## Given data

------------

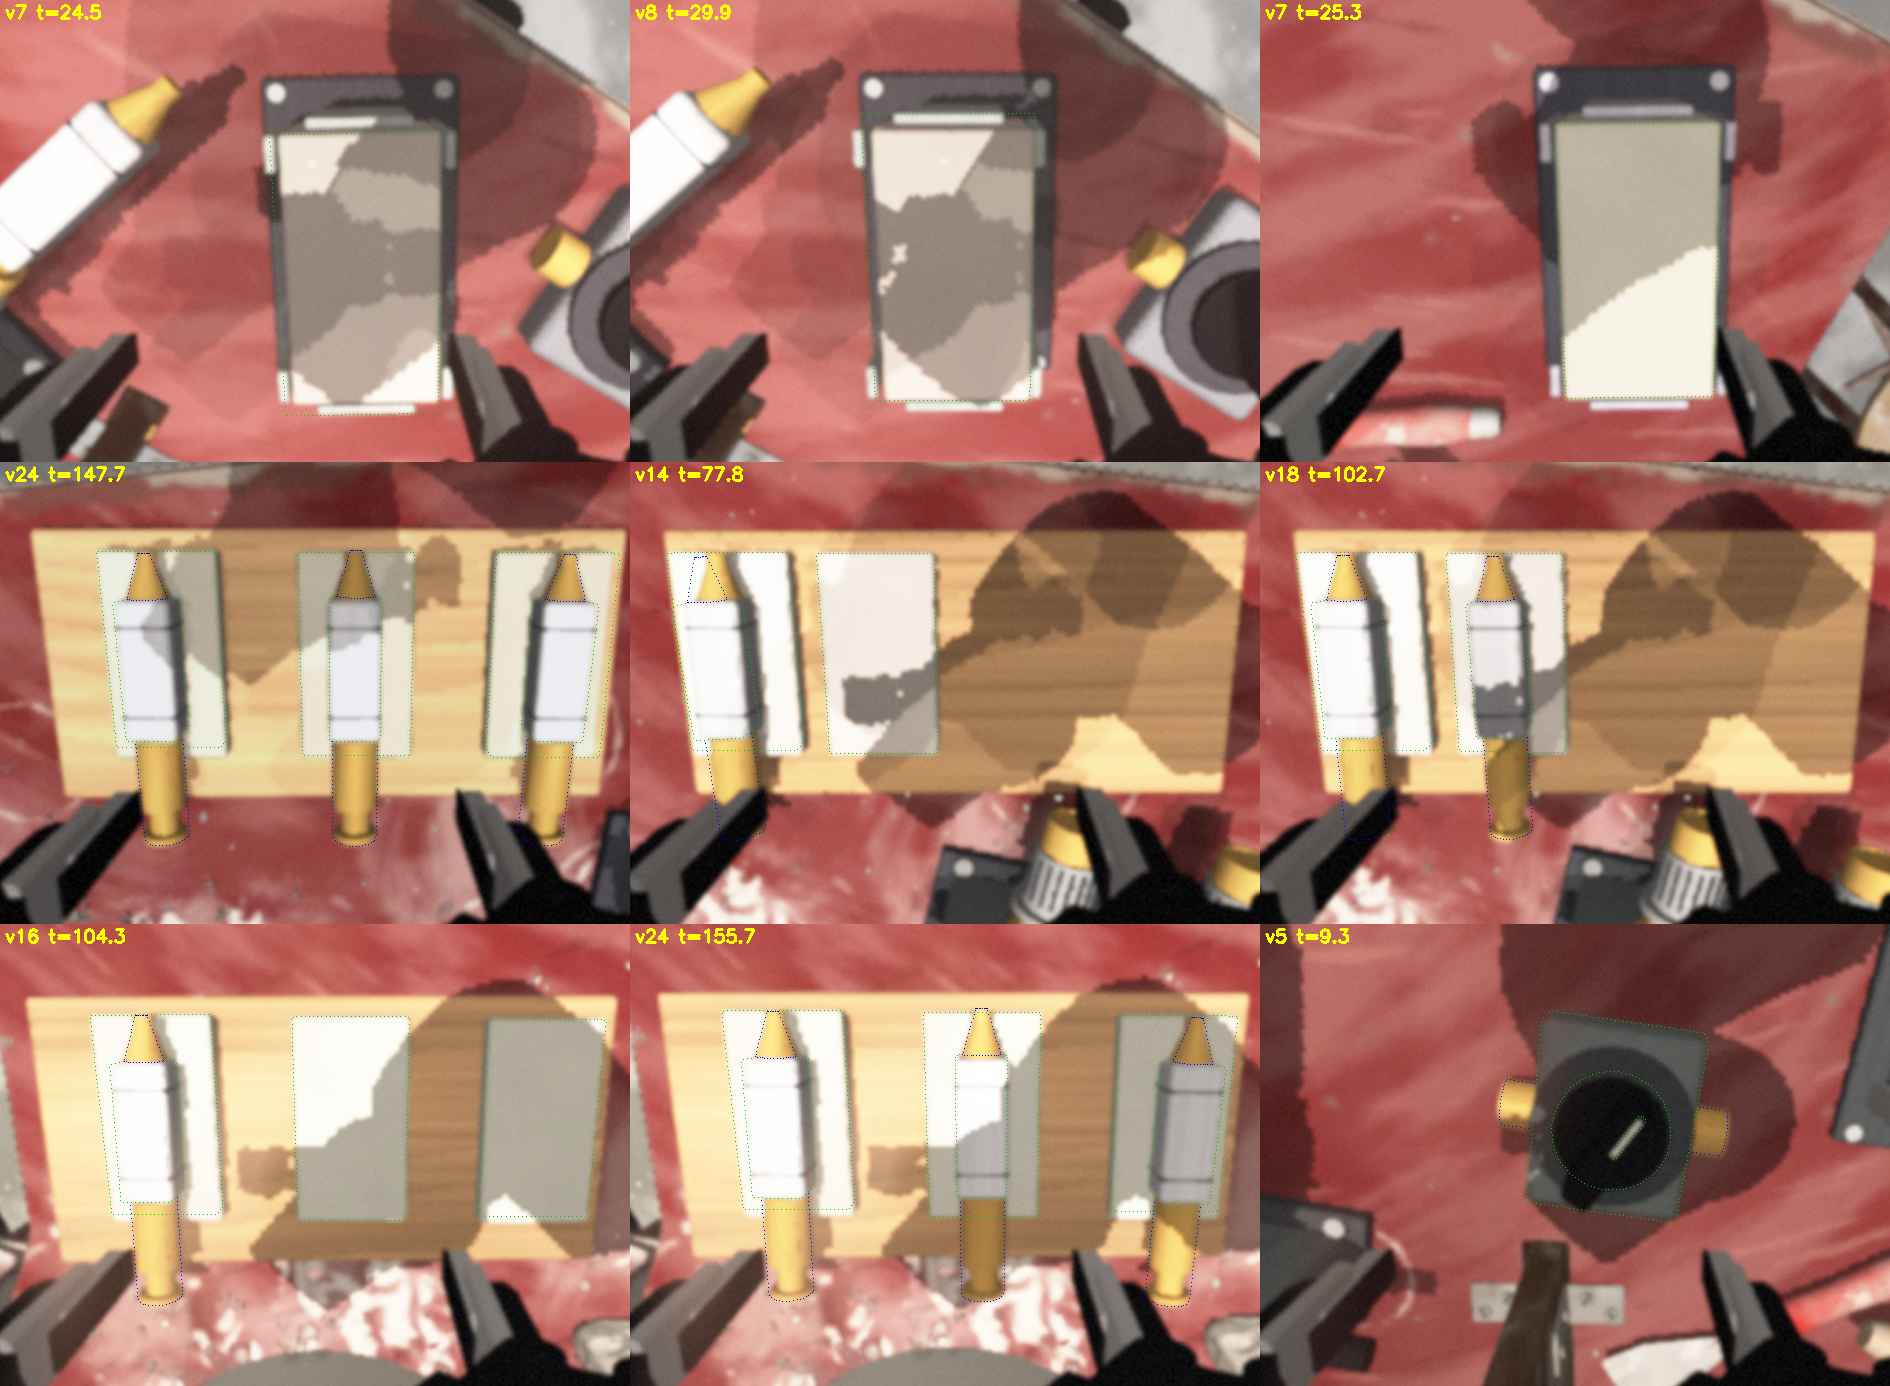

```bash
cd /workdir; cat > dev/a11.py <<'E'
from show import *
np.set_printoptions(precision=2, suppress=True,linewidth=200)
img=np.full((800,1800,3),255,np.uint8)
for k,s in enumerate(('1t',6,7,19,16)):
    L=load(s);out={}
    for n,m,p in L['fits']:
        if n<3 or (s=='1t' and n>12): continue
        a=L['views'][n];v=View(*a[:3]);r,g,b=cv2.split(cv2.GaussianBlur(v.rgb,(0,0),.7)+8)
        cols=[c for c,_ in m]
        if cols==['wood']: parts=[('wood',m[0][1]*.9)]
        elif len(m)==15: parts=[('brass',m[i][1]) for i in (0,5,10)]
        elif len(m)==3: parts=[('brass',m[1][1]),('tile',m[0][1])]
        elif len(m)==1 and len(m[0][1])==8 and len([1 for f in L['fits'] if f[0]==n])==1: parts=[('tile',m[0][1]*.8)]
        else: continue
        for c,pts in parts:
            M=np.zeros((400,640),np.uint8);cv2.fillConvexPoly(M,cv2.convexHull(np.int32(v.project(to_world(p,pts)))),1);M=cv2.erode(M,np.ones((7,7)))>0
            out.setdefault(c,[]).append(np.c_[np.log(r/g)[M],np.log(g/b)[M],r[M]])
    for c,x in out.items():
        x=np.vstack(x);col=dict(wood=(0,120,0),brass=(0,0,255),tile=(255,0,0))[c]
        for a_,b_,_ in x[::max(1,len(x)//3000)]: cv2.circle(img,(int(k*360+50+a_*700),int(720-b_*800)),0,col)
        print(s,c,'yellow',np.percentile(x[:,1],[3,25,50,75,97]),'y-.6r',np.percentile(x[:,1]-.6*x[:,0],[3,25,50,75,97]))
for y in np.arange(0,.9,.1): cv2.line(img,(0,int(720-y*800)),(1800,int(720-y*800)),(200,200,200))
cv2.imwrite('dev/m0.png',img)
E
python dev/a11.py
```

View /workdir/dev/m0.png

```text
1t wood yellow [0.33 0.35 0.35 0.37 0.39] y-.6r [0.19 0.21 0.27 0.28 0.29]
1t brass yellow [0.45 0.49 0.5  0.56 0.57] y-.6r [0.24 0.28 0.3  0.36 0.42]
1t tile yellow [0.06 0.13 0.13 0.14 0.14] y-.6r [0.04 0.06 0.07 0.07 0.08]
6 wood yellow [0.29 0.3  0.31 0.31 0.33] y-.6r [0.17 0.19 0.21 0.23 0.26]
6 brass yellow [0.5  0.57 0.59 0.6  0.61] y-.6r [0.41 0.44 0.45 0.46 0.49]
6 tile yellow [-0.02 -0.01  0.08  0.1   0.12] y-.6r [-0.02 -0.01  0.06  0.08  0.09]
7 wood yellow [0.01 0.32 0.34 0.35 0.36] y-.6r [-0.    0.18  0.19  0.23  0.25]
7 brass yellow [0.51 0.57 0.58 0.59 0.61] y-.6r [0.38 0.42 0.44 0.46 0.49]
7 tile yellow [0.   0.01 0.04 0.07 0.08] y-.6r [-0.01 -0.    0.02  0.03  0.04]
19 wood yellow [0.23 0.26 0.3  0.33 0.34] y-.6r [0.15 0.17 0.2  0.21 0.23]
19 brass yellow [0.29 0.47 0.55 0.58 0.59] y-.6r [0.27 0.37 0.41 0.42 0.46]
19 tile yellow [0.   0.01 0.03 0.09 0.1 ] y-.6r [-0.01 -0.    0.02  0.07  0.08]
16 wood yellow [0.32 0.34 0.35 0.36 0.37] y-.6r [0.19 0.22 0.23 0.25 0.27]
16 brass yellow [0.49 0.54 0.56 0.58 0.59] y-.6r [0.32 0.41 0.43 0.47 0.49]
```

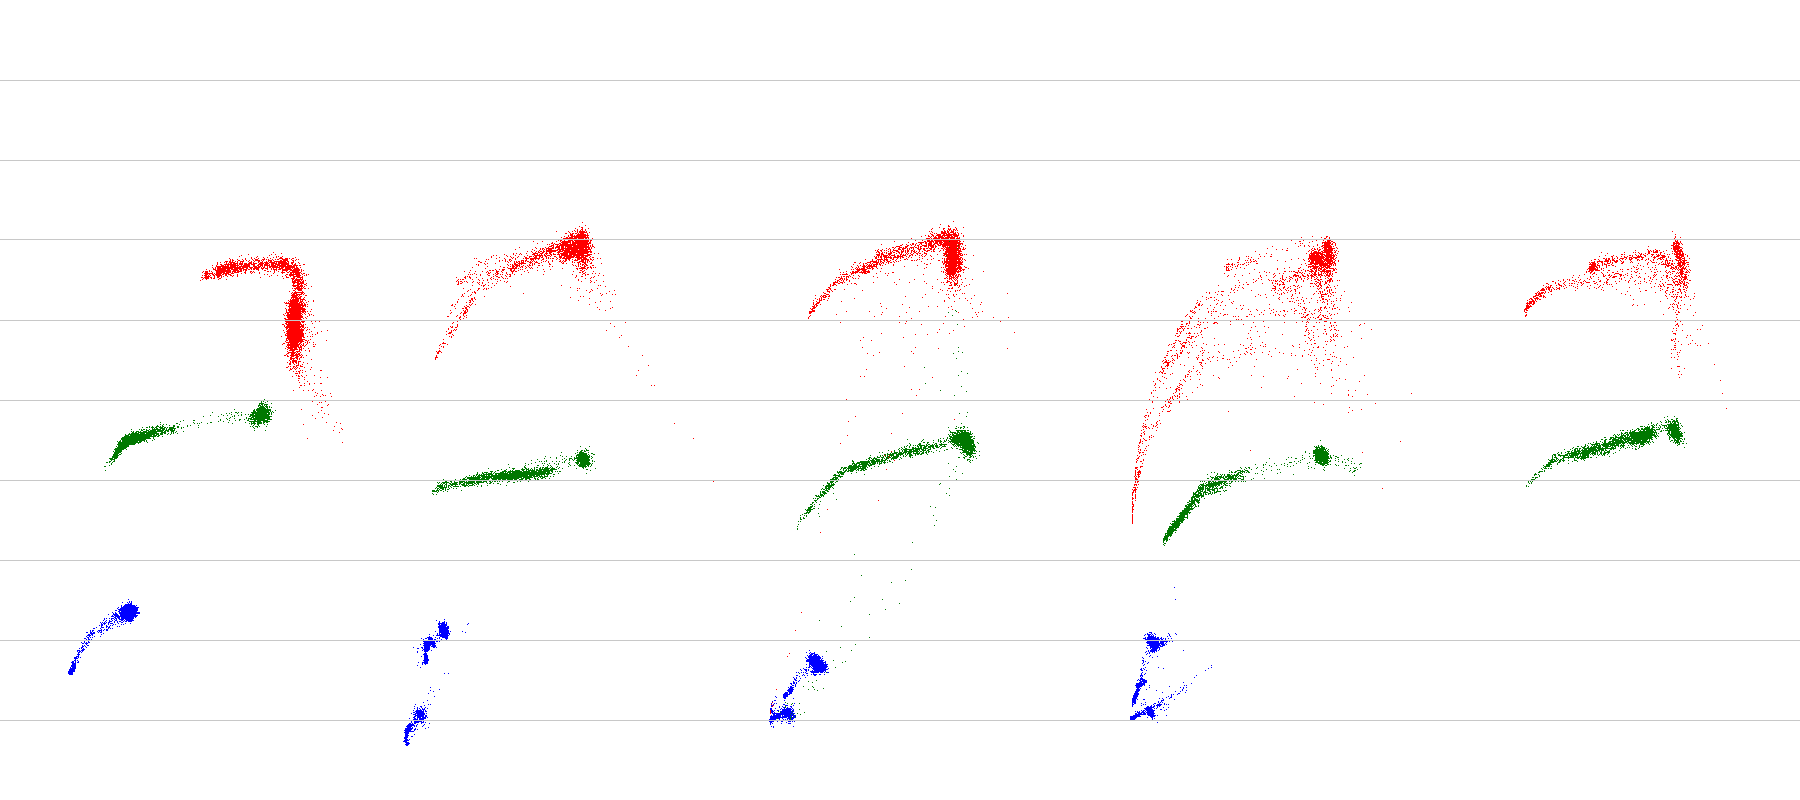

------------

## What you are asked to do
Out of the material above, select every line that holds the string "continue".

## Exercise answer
        if n<3 or (s=='1t' and n>12): continue
        else: continue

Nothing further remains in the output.